One of the things I remember noticing in those days immediately after 9/11 was the quiet of the skies. We get used to seeing all those planes overhead going to and from O'Hare and Midway. When there were no flights, we became acutely aware of how eerily quiet it was in their absence.
A few days after 9/11, I went to a concert I'd been looking forward to for weeks - David Byrne. He'd driven in from New York, and he talked a little bit between songs about the shock of the week's events. He and the band played an excellent show, both passionate and subdued. A few people called out requests for "Psycho Killer." He ignored those requests. One guy kept calling out for it. David Byrne said, "No, I will not play that song tonight."
The sister who woke me up to tell me to turn on the TV is now dead of brain cancer, but we had no foreshadowing on 9/11.
Like you, I greatly like and admire Nikki.
We seem to have much in common in our roller coaster lives.
On that day I had delivered my children to school, returned home -- for some reason; it wasn't a customary practice -- I turned on the television sometime early that morning. Then I sat frozen on the foot of my bed, with my hand over my mouth in horror for the rest of the morning. Sometimes that afternoon I walked outside and it was like we were on hurricane alert because all of the neighbors were outside as if searching for proof that the world wasn't ending and that there were other people still alive, and, really, the only other time that happens is when a hurricane is coming and we're all on high alert.
I saw my neighbor, a dear friend, across the street and I ran from my porch to hers and we hugged tightly and cried together.
we had been living with friends on long island for a few months. my husband and I had moved back to New York and that month he had found a job in CT. because he was starting his job the next day we were packing him up and he was supposed to move into a hotel room up in Hartford that night. so there were already some tears being shed. we hadn't been seperated like this before.
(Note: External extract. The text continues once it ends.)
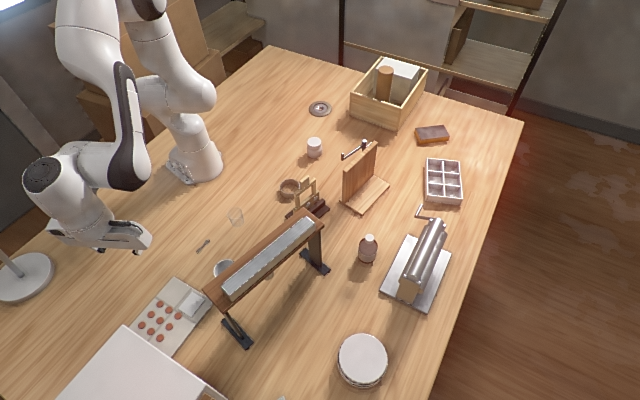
we had the news on, on the radio in the kitchen plus the tv is always on in their house, always silent but on, in the livingroom. we: my husband and I and my best friends john and mickie heard the report of a plane hitting the tower. we rushed into the livingroom where the tv was on abc news, to see the tower with a huge hole and smoke trailing out.
my exhusband slash best friend john said, "it's a terrorist attack!" but he would have said that if a bicycle hit the trade center. he's kind of like that.
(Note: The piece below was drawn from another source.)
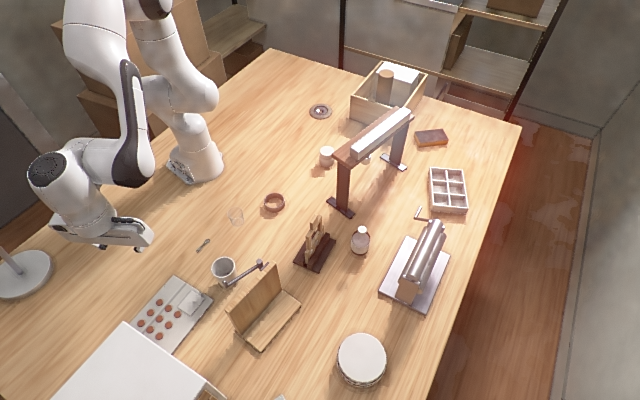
still, I think we knew something serious was up. there was a great deal of black smoke. and too many unanswered immediate questions. peter jennings looked worried.
we kept watching intently. then we watched as the second plane banked around and hit. then we knew.
There was a lot of fear here in Chicago. My office was within 1/2 mile of the federal office buildings, the Sears Tower and Chase Bank's Chicago headquarters, all of which were considered potential targets at the time.
I'd be curious to hear more about small town perspectives from that day.